A necessidade de garantir a recolha de toda a informação relevante sobre o «ciclo de vida» dos resíduos era já obrigatória no âmbito do Decreto-Lei n.º 239/97, de 9 de Setembro, no entanto, em resultado da ineficácia do sistema e da evolução dos meios tecnológicos, impõe-se o recurso a mecanismos de registo de informação mais evoluídos. Neste contexto, foi assumida como prioritária a reestruturação do Sistema de Gestão de Informação sobre Resíduos (SGIR), tendo sido posto em execução um conjunto de mecanismos que procuram optimizar os recursos afectos ao processamento da informação estatística neste sector. É neste enquadramento que surge, com o novo regime ora aprovado, o Sistema Integrado de Registo Electrónico de Resíduos (SIRER), ao qual estão sujeitos os produtores de resíduos, os operadores de gestão de resíduos, as entidades responsáveis pelos sistemas de gestão de resíduos, os operadores que actuem no mercado de resíduos, e os operadores, bem como as operações de gestão de resíduos hospitalares, de acordo com o definido no presente diploma. No domínio da gestão da informação em matéria de resíduos, é inovação deste diploma a criação da Comissão de Acompanhamento de Gestão dos Resíduos (CAGER). A par disto, prevê-se ainda que o desempenho ambiental das actividades desenvolvidas nos centros integrados de recuperação, valorização e eliminação de resíduos sólidos perigosos (CIRVER) e nas instalações de incineração e co-incineração seja objecto de acompanhamento público através da criação de uma comissão local de acompanhamento, matéria de especial sensibilidade para o grande público.

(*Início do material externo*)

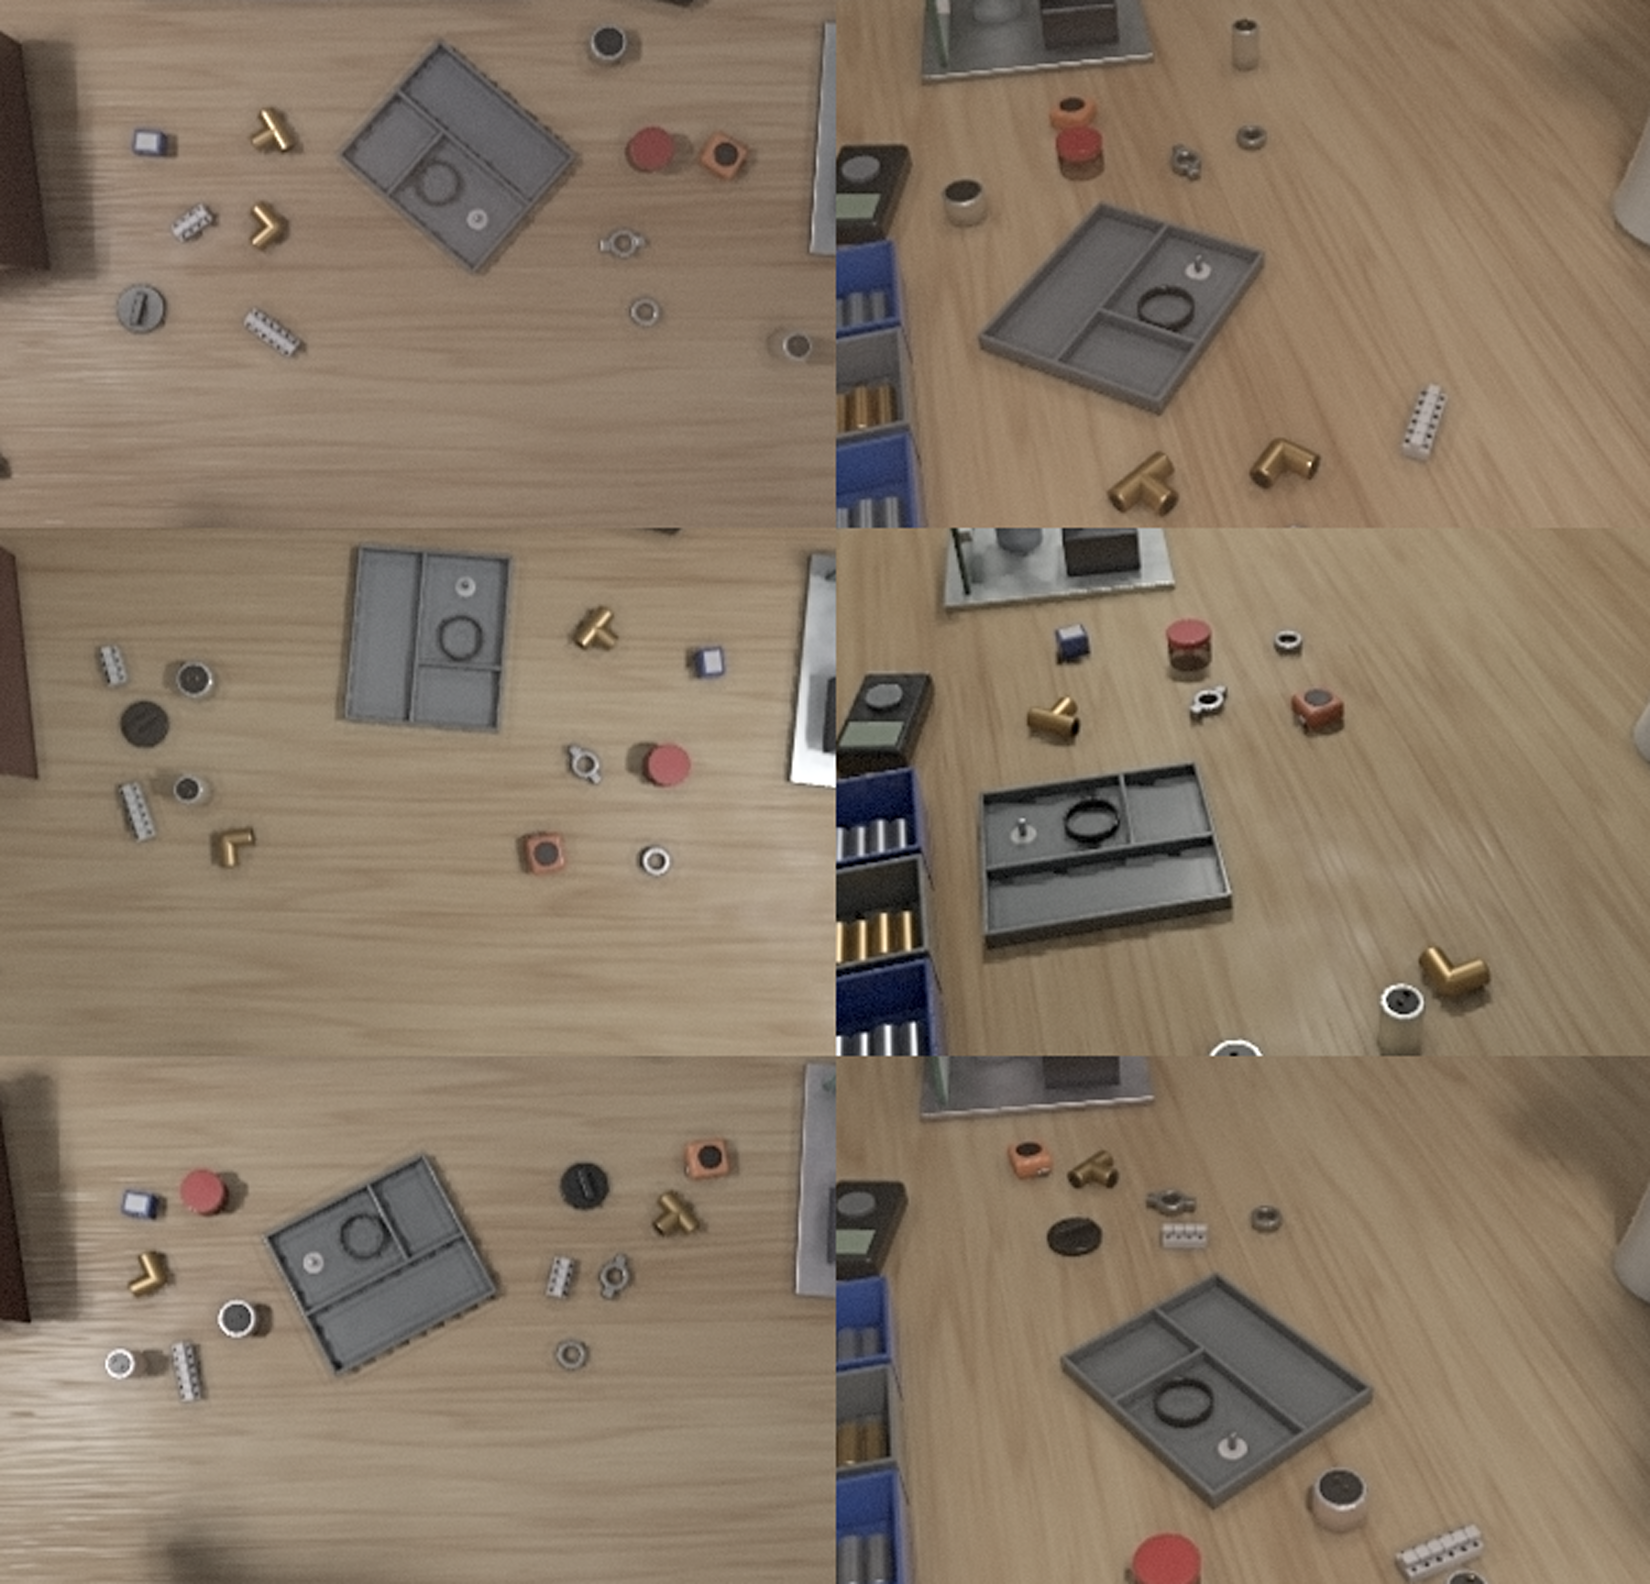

Com a entrada em vigor do presente diploma procede-se igualmente à regulamentação do licenciamento das operações de gestão de resíduos.

Por fim, destaque para o novo regime económico e financeiro da gestão dos resíduos, e que constitui uma componente essencial do presente decreto-lei. O primeiro propósito do regime ora aprovado nesta matéria reside, em simplificar, condensar e racionalizar as diferentes taxas em vigor, tornando o seu conhecimento e aplicação mais fáceis por parte da Administração e dos particulares, estando o segundo propósito virado para a instituição de novos instrumentos tributários que sirvam à orientação do comportamento de operadores económicos e consumidores finais, no sentido da redução da produção de resíduos e do seu tratamento mais eficiente.

Na medida em que há necessidade de proporcionar um enquadramento jurídico seguro ao mercado de resíduos e estabelecer os mecanismos institucionais que possam facilitar o encontro da oferta com a procura, o presente diploma consagra o princípio da liberdade de comércio dos resíduos, condicionando embora essa liberdade, como é indispensável, às regras que visam acautelar a protecção do ambiente e da saúde pública.

O presente diploma vem alterar o Decreto-Lei n.º 194/2000, de 21 de Agosto, e revogar, entre outros, o Decreto-Lei n.º 239/97, de 9 de Setembro, o Decreto-Lei n.º 268/98, de 28 de Agosto, a Portaria n.º 961/98, de 10 de Novembro, e as Portarias n.ºs 611/2005, 612/2005 e 613/2005, de 27 de Julho.